Le deuxième est venu réveiller des vieux démons. Au-delà de l’effet de la pandémie sur certaines minorités, un acte policier délictueux ayant entraîné la mort vient d’embraser le pays. Le décès de George Floyd à Minneapolis le 29 mai et les embrasements consécutifs raisonnent comme le nouveau chapitre d’une trilogie qui a commencé à Los Angeles en 1992 et a rebondi à Ferguson en 2014. Ce qui nous renvoie, d’ailleurs, à son préquel : le mouvement pour les droits civiques des années 50-60 et dont l’apogée fut la marche sur Washington du 28 août 1963.
Le troisième facteur provient du Président lui-même. Fidèle à sa stratégie, il a, en permanence, jeté de l’huile sur le feu, bien plus diviseur que rassembleur : discours contradictoires sur la dangerosité du COVID-19 puis sur l’utilité du confinement ; déclarations à charge concernant la mort de George Floyd ou vis-à-vis des médias (cf. l’analyse jointe) et des réseaux sociaux. Au point de menacer de bloquer certains de ces derniers (cf. l’article joint).
2. Responsable mais pas coupable
Évidemment, dans sa manière de procéder, Donald Trump a beau jeu de se placer au niveau de celui qui n’est responsable de rien, sauf de ce qui lui convient.
« Trump loves the rule of law. As long as it targets his enemies« (Richard Painter, dans le Washington Post du 31 mai).
Toujours en phase avec sa stratégie, il continue d’occuper le terrain en multipliant déclarations – quelles qu’elles soient – et attaques.
« Trump is right that free speech is in danger. But he won’t admit the danger is him« (Équipe éditoriale du Washington Post du 31 mai).
Il a beau jeu, enfin, d’user de la tactique bien connue qui consiste à trouver ou désigner des boucs émissaires. Qu’il s’agisse de la Chine pour avoir provoqué la pandémie ou des médias pour tout autre chose.

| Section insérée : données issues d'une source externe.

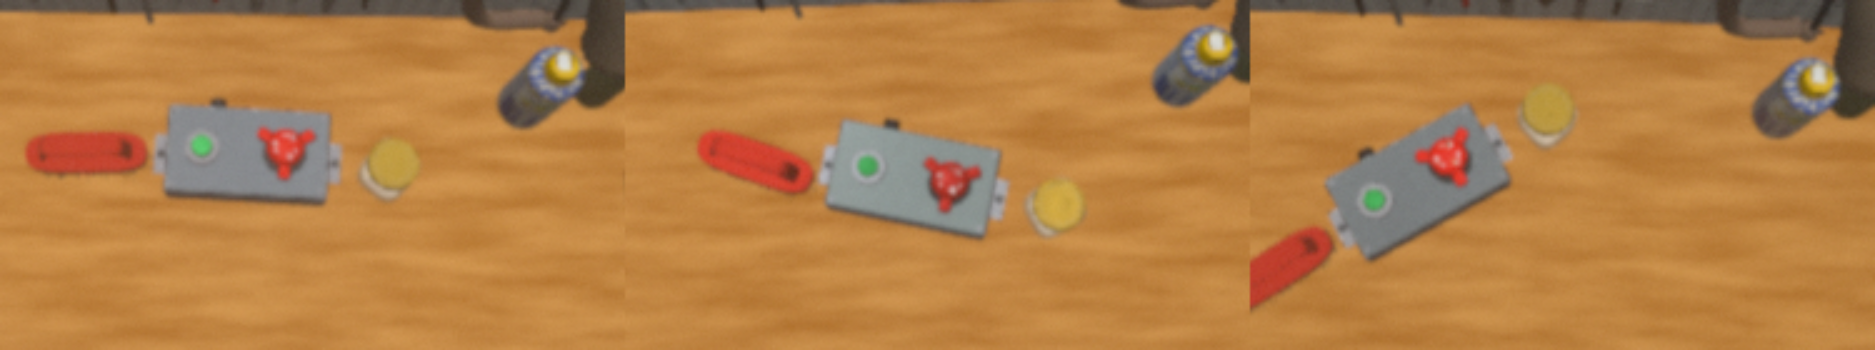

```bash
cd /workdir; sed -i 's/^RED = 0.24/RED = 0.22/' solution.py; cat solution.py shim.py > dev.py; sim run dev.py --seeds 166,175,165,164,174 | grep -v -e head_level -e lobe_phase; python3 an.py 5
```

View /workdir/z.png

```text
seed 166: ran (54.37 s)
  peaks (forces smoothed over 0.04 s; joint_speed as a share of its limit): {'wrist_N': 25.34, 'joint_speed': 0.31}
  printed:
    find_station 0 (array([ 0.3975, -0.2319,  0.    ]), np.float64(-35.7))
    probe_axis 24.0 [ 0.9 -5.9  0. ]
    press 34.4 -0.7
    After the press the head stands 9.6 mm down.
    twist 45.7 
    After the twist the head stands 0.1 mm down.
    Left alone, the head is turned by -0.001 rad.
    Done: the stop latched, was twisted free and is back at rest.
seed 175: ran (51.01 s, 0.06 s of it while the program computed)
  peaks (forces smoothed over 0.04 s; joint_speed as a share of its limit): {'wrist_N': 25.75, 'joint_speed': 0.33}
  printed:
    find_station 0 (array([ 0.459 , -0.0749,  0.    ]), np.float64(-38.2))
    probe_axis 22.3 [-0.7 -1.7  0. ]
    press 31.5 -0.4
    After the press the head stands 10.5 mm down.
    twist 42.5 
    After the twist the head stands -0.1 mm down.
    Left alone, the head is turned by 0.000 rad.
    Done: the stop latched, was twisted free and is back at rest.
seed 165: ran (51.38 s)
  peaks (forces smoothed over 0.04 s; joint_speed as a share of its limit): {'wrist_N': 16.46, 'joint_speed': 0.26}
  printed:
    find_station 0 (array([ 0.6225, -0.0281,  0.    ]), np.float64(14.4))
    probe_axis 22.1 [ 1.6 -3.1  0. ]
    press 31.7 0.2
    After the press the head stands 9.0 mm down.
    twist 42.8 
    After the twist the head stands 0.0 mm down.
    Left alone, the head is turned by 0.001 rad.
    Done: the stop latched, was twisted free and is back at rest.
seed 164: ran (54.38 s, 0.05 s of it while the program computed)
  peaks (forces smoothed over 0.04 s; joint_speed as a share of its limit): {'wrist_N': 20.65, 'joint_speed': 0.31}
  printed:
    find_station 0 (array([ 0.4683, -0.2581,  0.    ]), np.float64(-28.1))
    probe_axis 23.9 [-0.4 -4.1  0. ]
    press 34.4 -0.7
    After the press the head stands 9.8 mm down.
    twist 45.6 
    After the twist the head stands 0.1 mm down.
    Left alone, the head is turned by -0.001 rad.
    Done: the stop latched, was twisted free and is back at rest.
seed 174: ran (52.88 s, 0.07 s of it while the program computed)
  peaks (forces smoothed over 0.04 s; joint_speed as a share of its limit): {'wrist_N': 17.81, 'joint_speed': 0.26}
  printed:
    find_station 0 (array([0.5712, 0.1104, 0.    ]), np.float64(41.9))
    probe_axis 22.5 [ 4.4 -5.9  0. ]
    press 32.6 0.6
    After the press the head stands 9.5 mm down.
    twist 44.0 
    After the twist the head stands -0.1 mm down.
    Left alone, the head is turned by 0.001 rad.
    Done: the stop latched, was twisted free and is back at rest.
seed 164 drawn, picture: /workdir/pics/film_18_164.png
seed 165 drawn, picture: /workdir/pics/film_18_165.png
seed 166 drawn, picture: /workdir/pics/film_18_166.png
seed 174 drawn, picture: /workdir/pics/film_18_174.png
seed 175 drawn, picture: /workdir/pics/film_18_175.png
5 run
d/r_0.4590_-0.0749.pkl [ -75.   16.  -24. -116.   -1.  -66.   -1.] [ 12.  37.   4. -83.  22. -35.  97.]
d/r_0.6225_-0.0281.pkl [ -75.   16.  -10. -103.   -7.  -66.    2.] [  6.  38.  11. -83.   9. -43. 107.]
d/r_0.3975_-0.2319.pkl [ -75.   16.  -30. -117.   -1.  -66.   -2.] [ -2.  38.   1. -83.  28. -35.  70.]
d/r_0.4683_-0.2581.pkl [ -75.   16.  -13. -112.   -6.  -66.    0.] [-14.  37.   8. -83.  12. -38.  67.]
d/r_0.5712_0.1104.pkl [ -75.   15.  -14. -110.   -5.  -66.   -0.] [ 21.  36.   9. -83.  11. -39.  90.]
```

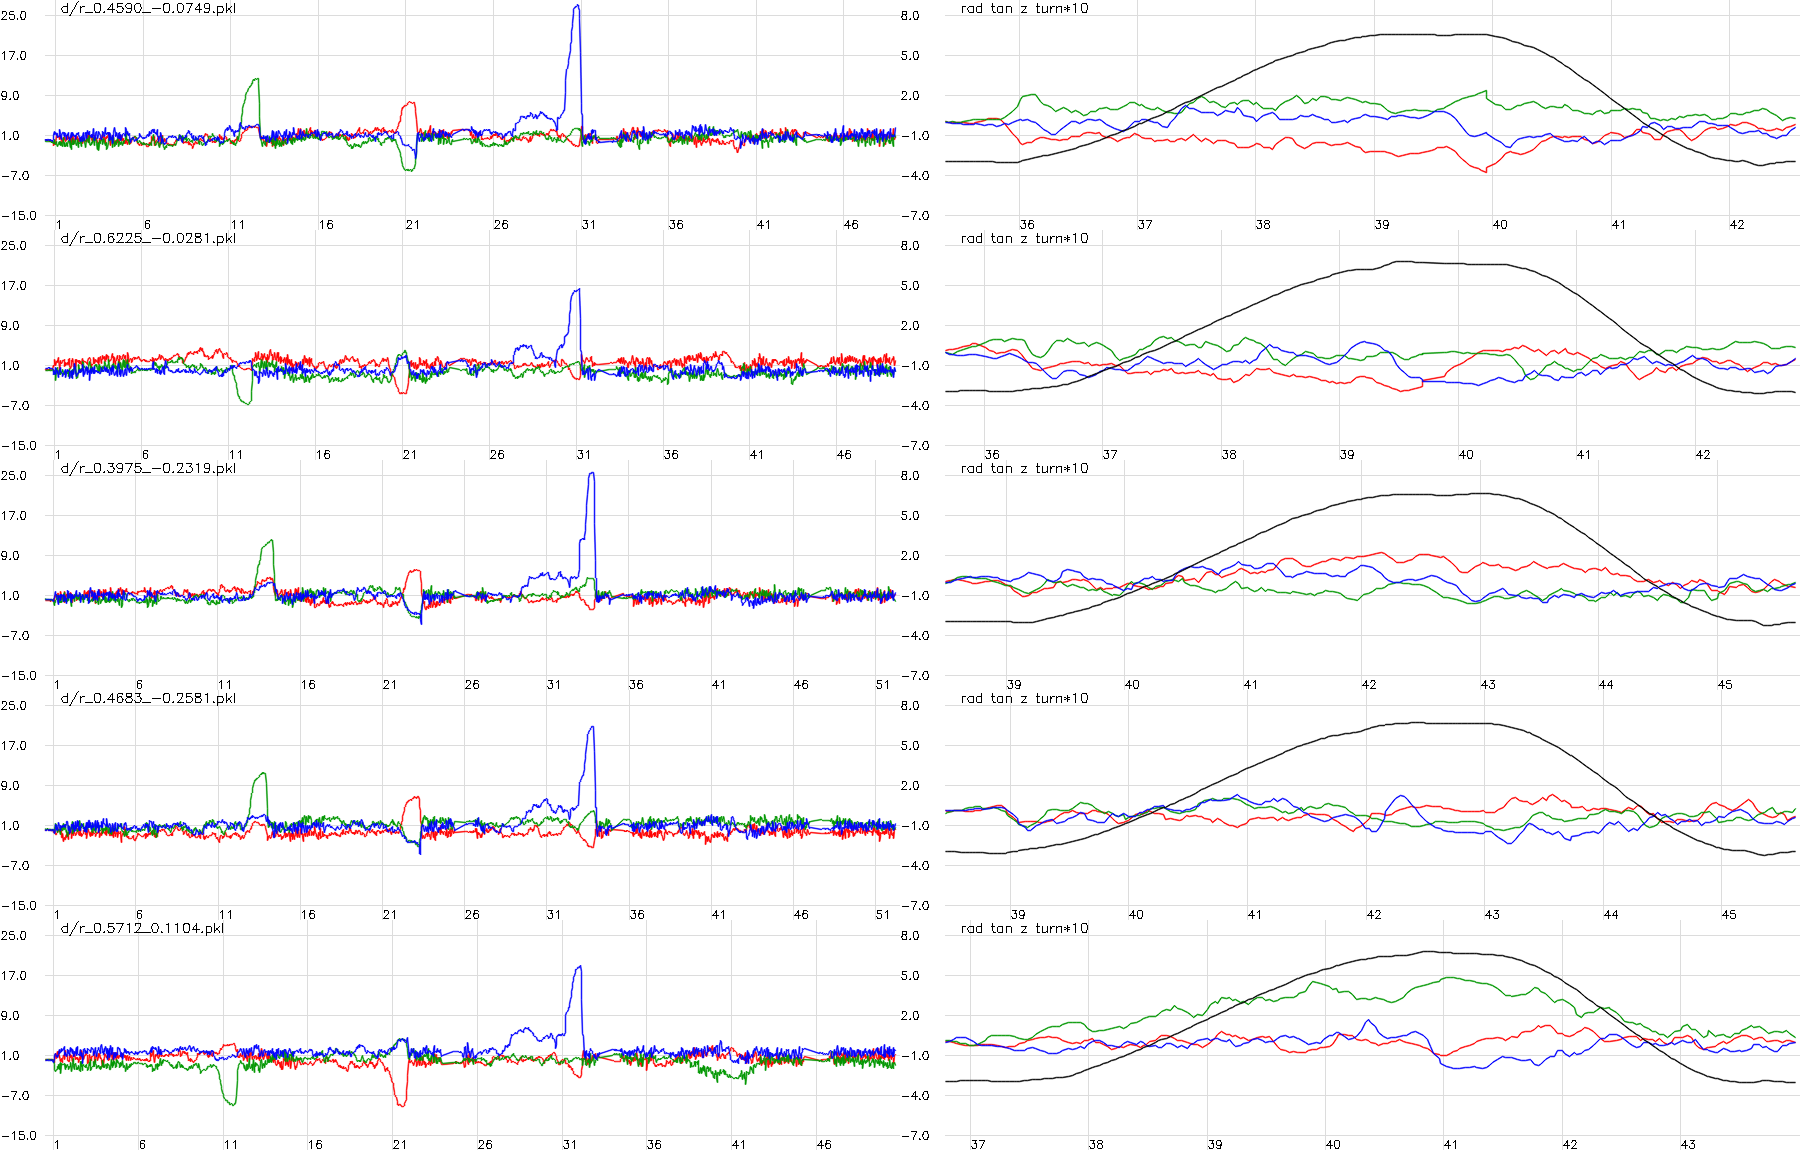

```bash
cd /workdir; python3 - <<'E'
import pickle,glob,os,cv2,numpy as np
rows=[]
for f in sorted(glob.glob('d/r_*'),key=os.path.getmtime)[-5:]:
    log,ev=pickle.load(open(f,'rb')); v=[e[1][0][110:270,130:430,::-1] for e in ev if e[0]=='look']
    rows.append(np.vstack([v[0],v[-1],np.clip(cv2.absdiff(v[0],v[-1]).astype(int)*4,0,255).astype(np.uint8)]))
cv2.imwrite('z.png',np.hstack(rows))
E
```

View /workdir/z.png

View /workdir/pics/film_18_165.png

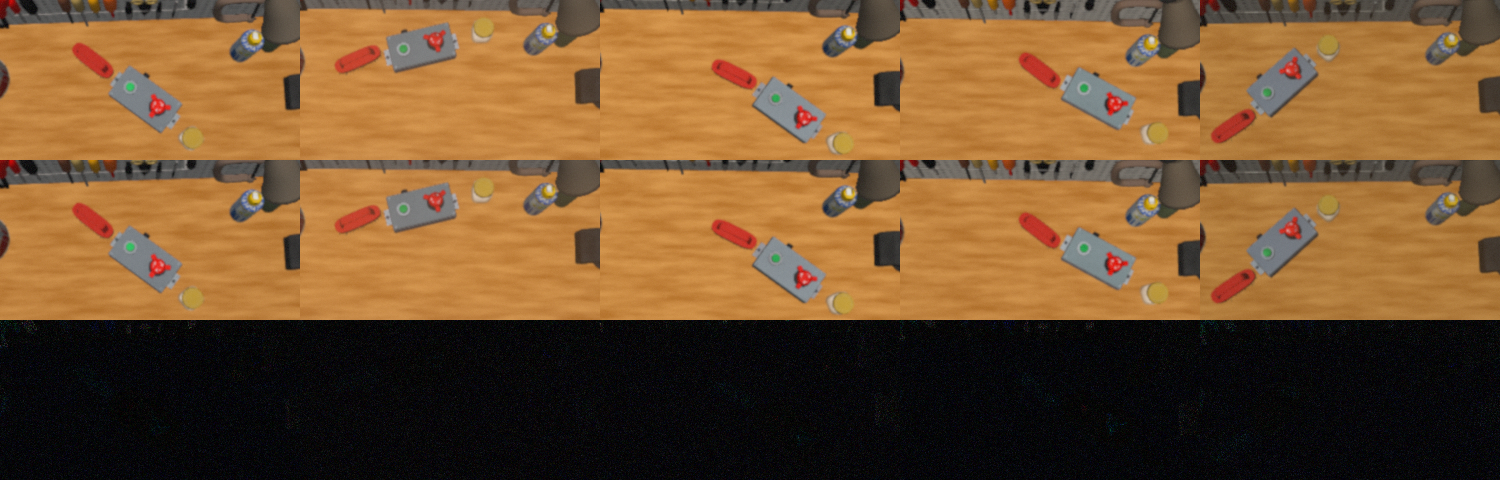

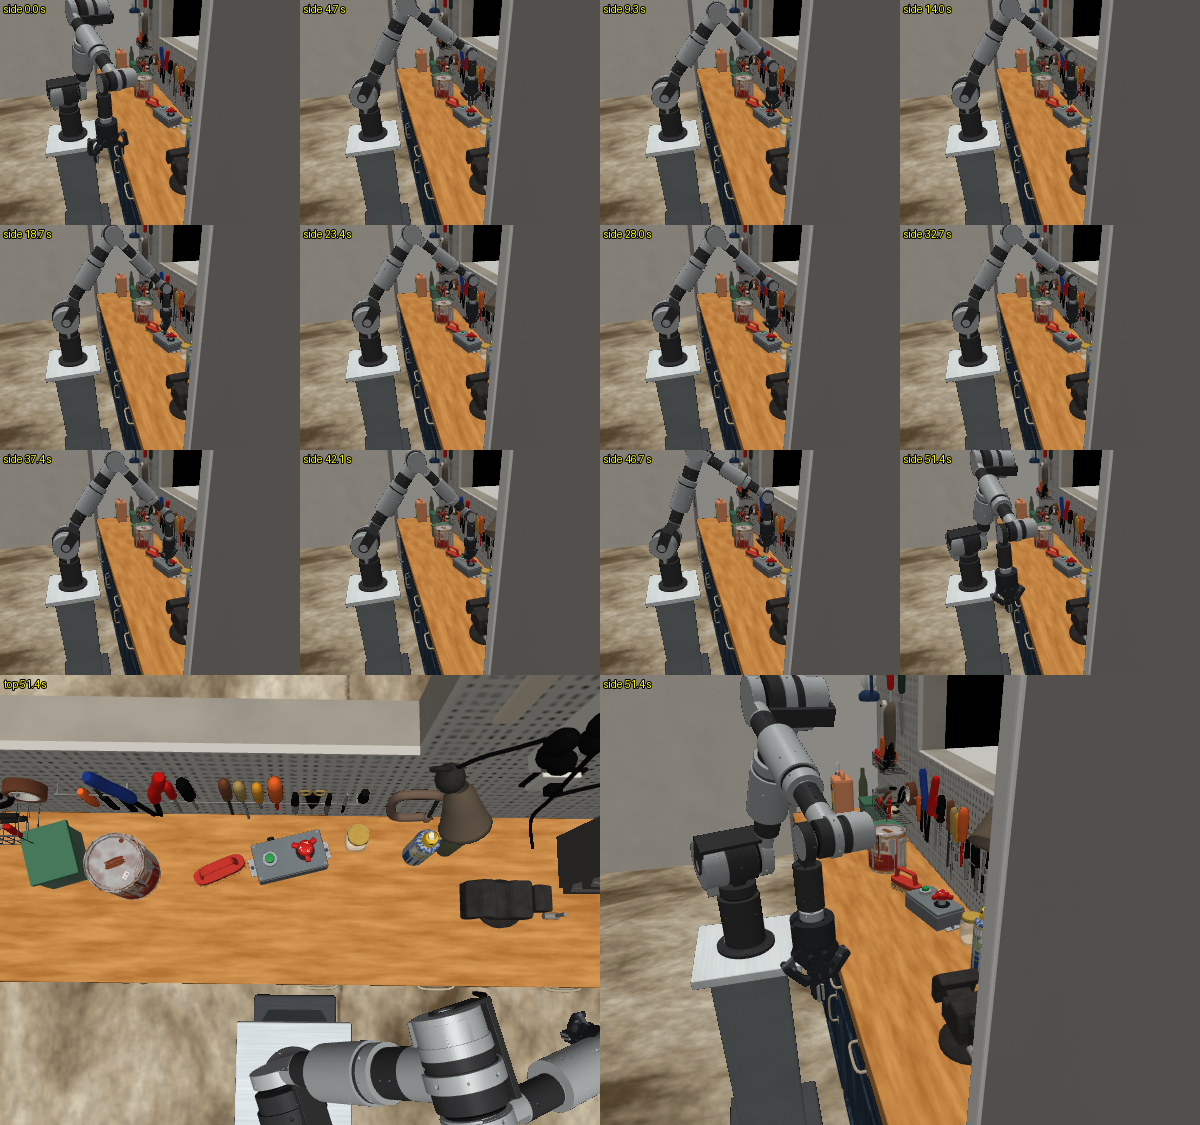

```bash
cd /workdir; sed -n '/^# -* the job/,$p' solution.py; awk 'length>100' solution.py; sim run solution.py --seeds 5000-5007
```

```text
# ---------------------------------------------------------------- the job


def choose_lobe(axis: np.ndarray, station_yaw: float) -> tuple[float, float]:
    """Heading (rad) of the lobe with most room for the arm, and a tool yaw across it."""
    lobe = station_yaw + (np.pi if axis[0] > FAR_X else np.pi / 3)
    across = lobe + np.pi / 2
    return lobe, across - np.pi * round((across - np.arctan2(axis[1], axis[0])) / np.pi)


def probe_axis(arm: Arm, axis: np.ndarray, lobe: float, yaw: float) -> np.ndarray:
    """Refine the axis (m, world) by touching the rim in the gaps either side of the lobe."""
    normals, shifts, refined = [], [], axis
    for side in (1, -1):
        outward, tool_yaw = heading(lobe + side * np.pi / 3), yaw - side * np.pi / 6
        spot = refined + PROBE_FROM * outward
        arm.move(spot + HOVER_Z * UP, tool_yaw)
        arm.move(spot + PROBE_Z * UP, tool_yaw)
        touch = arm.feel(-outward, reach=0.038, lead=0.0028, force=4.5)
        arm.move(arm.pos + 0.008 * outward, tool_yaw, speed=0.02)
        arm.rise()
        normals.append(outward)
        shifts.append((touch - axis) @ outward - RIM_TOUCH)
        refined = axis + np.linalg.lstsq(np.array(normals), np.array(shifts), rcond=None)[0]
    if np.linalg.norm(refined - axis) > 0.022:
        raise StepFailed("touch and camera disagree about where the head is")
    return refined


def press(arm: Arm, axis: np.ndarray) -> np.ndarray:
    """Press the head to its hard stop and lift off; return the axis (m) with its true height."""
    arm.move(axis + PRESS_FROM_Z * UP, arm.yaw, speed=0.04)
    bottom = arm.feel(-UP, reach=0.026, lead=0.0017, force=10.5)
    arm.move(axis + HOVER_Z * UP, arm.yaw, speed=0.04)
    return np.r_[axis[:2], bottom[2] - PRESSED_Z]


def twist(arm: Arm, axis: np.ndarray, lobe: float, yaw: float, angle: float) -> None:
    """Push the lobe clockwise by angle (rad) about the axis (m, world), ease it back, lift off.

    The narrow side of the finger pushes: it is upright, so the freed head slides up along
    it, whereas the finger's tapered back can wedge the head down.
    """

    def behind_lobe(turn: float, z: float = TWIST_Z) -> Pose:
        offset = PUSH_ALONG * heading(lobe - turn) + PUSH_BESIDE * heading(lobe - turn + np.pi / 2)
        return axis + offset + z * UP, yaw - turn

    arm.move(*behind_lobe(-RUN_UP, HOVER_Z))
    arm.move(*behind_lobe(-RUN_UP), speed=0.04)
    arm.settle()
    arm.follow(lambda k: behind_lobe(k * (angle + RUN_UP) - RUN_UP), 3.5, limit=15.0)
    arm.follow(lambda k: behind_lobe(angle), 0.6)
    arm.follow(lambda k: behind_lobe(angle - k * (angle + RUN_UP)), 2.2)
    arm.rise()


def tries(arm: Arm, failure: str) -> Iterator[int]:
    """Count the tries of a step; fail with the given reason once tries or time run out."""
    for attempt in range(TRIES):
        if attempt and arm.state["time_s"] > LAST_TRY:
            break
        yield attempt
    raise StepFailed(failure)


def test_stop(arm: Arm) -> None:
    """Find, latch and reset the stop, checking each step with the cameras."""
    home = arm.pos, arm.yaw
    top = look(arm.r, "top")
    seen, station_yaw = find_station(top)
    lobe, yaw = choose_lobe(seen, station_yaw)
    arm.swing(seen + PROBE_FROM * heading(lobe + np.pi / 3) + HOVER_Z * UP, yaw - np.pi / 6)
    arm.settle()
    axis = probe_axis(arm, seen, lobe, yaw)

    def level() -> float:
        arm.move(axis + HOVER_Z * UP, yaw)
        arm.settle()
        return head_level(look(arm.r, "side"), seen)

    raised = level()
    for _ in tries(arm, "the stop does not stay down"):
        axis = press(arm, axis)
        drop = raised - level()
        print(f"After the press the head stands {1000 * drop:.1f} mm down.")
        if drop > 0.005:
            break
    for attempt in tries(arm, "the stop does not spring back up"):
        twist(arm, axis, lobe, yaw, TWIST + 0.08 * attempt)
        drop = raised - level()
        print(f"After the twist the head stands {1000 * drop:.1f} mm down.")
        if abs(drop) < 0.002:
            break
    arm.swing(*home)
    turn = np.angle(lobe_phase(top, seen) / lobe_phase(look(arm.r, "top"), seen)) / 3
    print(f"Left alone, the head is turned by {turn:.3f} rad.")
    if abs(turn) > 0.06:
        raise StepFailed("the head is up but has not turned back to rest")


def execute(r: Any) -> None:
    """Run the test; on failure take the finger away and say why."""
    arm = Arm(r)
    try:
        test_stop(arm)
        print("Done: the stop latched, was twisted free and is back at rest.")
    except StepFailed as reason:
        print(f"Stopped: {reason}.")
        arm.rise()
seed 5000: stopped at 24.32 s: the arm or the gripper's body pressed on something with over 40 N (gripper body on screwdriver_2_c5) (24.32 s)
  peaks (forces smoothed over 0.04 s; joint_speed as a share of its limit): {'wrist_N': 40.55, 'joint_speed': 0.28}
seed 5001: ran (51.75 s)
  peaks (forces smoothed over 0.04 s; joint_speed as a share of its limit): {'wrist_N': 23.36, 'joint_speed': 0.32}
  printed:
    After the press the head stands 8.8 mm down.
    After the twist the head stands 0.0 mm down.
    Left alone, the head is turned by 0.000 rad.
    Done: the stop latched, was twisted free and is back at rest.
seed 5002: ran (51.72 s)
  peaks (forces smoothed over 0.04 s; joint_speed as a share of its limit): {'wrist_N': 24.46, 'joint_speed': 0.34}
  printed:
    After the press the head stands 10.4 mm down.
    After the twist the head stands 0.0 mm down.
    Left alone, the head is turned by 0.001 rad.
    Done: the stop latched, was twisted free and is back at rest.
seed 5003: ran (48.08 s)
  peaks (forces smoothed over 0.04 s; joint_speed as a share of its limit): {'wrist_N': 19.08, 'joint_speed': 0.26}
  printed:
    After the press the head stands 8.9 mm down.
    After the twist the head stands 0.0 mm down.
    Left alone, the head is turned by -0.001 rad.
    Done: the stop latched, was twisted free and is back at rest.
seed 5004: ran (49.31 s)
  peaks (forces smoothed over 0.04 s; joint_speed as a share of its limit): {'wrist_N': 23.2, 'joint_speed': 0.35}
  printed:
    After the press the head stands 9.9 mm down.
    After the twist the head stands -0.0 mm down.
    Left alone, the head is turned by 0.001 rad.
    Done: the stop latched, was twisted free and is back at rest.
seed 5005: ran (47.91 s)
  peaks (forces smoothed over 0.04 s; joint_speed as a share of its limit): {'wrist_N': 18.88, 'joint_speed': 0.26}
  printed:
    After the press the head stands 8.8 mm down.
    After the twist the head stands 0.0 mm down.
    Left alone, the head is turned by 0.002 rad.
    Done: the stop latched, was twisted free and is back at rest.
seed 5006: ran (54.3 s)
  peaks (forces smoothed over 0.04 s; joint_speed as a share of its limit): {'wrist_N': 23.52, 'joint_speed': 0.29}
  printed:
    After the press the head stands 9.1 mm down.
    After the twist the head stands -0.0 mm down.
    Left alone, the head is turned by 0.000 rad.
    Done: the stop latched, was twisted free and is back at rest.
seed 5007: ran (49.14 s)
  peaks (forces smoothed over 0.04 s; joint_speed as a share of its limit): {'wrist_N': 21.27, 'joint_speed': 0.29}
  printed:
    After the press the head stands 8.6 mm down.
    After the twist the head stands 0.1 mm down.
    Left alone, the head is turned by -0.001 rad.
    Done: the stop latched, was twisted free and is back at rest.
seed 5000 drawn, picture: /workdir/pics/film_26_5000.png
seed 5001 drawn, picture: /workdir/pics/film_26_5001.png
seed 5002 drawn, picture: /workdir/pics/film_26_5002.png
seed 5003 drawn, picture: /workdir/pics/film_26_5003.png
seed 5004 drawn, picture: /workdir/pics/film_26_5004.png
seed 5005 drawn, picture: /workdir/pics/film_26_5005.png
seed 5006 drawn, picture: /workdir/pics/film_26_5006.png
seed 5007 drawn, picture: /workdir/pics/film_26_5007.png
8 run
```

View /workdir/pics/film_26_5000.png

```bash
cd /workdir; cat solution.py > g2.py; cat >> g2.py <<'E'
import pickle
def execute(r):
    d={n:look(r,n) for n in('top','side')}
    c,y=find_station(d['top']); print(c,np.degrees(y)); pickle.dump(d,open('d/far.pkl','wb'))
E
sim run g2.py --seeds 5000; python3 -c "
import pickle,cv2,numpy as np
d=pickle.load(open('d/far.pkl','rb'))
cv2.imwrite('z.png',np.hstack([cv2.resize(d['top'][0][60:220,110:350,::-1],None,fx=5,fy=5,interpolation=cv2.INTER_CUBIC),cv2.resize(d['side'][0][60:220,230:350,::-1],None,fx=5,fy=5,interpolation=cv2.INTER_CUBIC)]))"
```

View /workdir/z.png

« Trump has sown hatred of the press. Now journalists are under assault from police, protesters« (Margaret Sullivan, dans le Washington Post du 31 mai).
3. Le règne de l’incertitude
Le succès de 2016 fut remporté d’une courte tête. Hillary Clinton remporta – certes de peu – le suffrage populaire mais les délégués choisirent majoritairement – mais de peu – Donald Trump. Donc, la question ici est celle commune à toutes les élections présidentielles : en dehors des socles respectifs, à qui ira le vote des indécis ? En 2016, ceux qui n’étaient pas satisfaits de leur sort ont choisi – et fait élire – le président actuel. Compte tenu de la violence de l’impact du COVID, dans quels état d’esprit seront-ils en novembre ?
Qu’en sera-t-il du vote des minorités (majoritaires en certains endroits) ? Partagées en 2016, certaines d’entre elles pourraient bien se retrouver unies dans le ressentiment.
Quid du choix des grands électeurs, surtout lorsque le vote populaire sera serré ? A titre d’exemple, en 2002 une nette majorité de membres du Congrès, tant au Sénat qu’à la Chambre des Représentants a donné son aval à l’attaque militaire de l’Irak (qui débutera en 2003). Certains l’ont fait par pur calcul politique et en opposition avec leurs convictions et l’avis de la majorité de leurs électeurs ; ceux-ci l’ont payé cash en perdant leur siège lors des élections de 2004.
Donc ?
Et bien, tout est toujours possible : la route est encore longue. Cependant, Donald Trump se trouve, cette fois, en bien plus mauvaise posture que prévu.
A ceci prêt qu’il n’est pas certain que son rival, Joe Biden, soit de taille. A moins que celui-ci n’étudie à marche forcée le RETEX de Hillary Clinton, candidate malheureuse en 2008 et 2016 (What happened/Ça c’est passé comme ça (Fayard, 2017).